It's also worth noting that completely out of character, 'A' suffered extreme agitation, frustation and desperation at both the impenetrable wall of "service" and the inability to be heard, treated respectfully and to get a resolution to a service that had become necessary for conducting their business and life.
This isn't a "minor annoyance" or idiosyncratic: there is some very deep human psychology involved.
There's a branch of psychological therapy that relies on our limbic systems' (the cingulate nucleus) response to attaining goals: pre- and post-goal attainment happiness, two very distinct and important phases.
For all humans, striving and overcoming challenges is innate and core to our psychological well-being.
Consistently setting goals and achieving them isn't just "nice", but necessary, for our continued happiness and psychological well-being. Goal Attainment forms the basis of various powerful approaches addressing Depression and other conditions.
Knowingly and uncaringly forcing people into powerlessness and frustration would, in an OH&S workplace setting, be illegal: employers are required in Australia to provide a Safe Workplace. Deliberately causing employees harm, physical, emotional or psychological, is illegal and attracts civil penalties, as well as curative support for those affected.
I'm not sure if current OH&S law can be extended to customers. If so, companies like Telstra which seemingly have a policy and strategy of blocking communications and frustrating customers, would face considerable penalties...
The positive effects of Goal Attainment means the inverse, preventing people from achieving goals, is devastating, more so for high-performing individuals like 'A'. It can be categorised as "cruel and unusual" treatment, especially if intermixed with multiple events setting up false hopes and then dashing them. The human response in this case is even more profound and damaging.
Systemic Failures within Telstra
This whole adventure was unnecessary and presumably preventable: some automatic system failed when a new Cable Modem was ordered and incorrect configuration data uploaded to an operational system, without detection, audit or correction. Who has been charged with finding the root cause?
The final fix, a "manual override", should at worst, have been done the next day by the technician 'R' in Melbourne, prompted by the call from 'A'.
If Telstra's fault resolution system had worked properly, the fault would have been automatically passed to 'R's section as soon as the first technician recorded the Error Code.
- Telstra has no fault escalation procedures, conclusively demonstrated here.

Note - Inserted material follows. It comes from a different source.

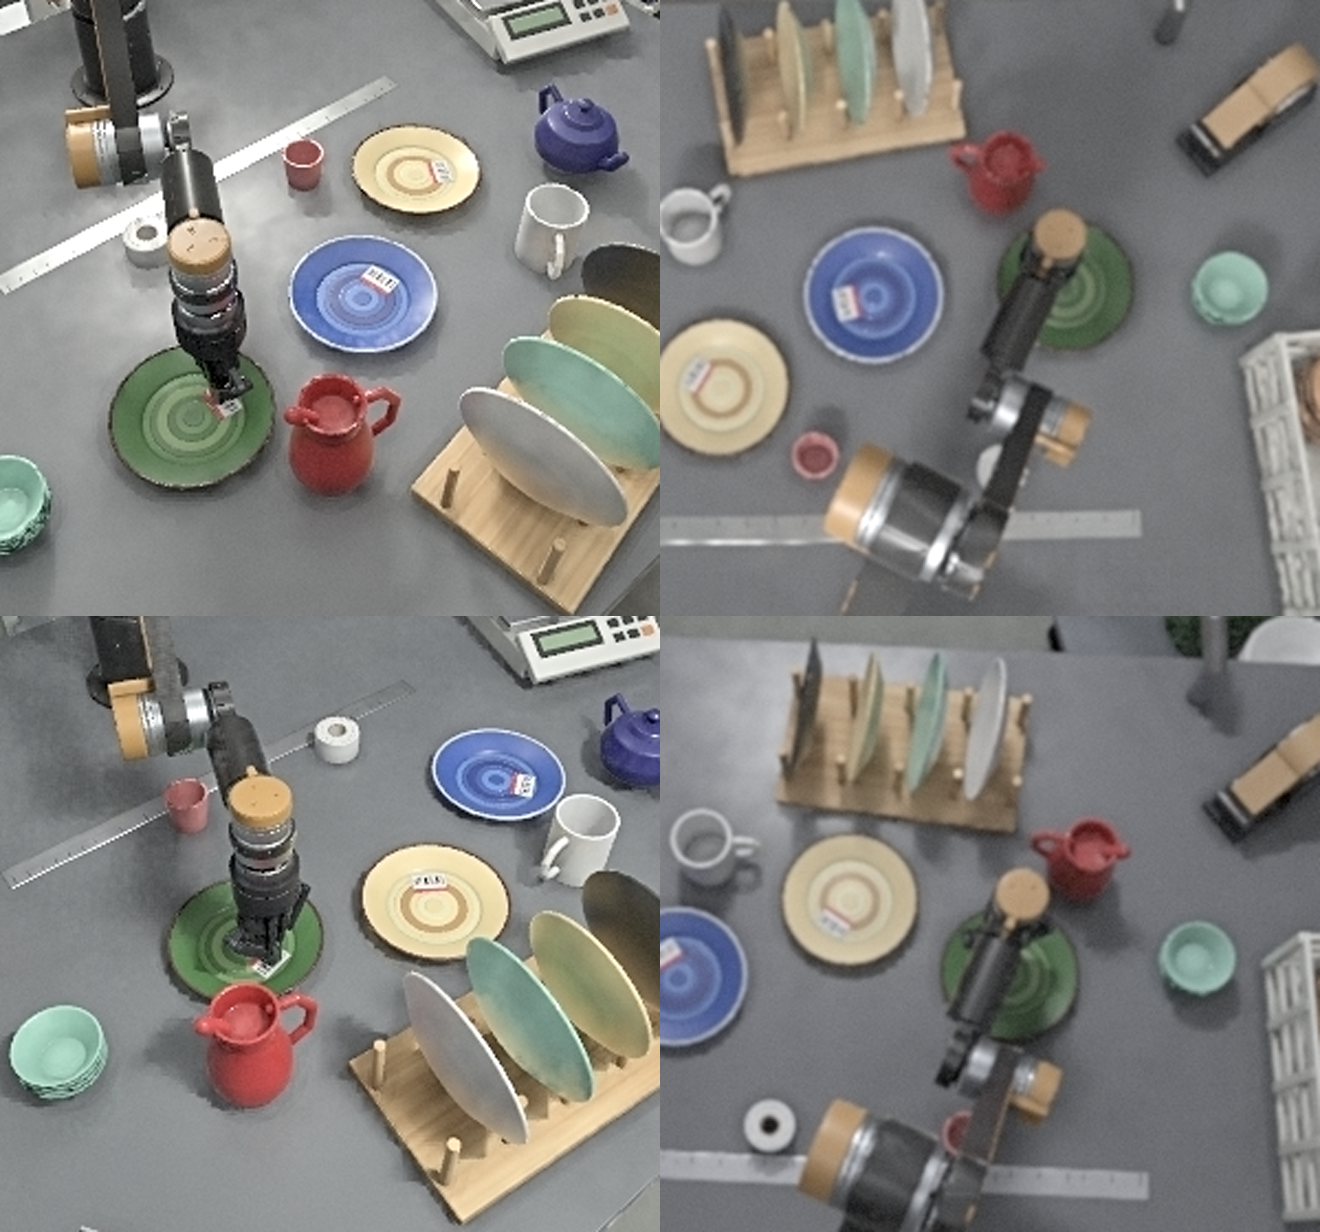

- After any fault has been open/unresolved for two weeks, it should have been escalated to the Head of Operations for the State.
- Any fault that is due to an internal process failure, like this, should be immediately escalated to senior officers with full cross-organisational authority and access to diagnose the root cause and initiate permanent prevention measures.
- Own-goal process faults like these need to be reviewed, tracked and addressed by the CEO and their Senior Management Team.
- They threaten the viability of the whole business and sufficient Responsibility and Authority only comes together at the top of all Silos, the CEO and their team.
- High-value multi-service clients are treated worse than low-value customers: there are demonstrated errors in Service and CRM databases.
- There is a major deficiency within Telstra: nobody is checking and correcting these service records.
- After the "IT Transformation" project, it was known that high-value customers could not be automatically transferred.
- To have stale data in multiple locations (service address, customer contact) says the database is seriously compromised, leading to many costly preventable errors.
- Who is responsible and accountable for Data Quality, and do they have the Authority, will and budget to force records to be corrected?
- This appears to be a major organisational failing and oversight.
- Correcting faults in Telstra records is onerous and time consuming for Customers, it should be simple and easy.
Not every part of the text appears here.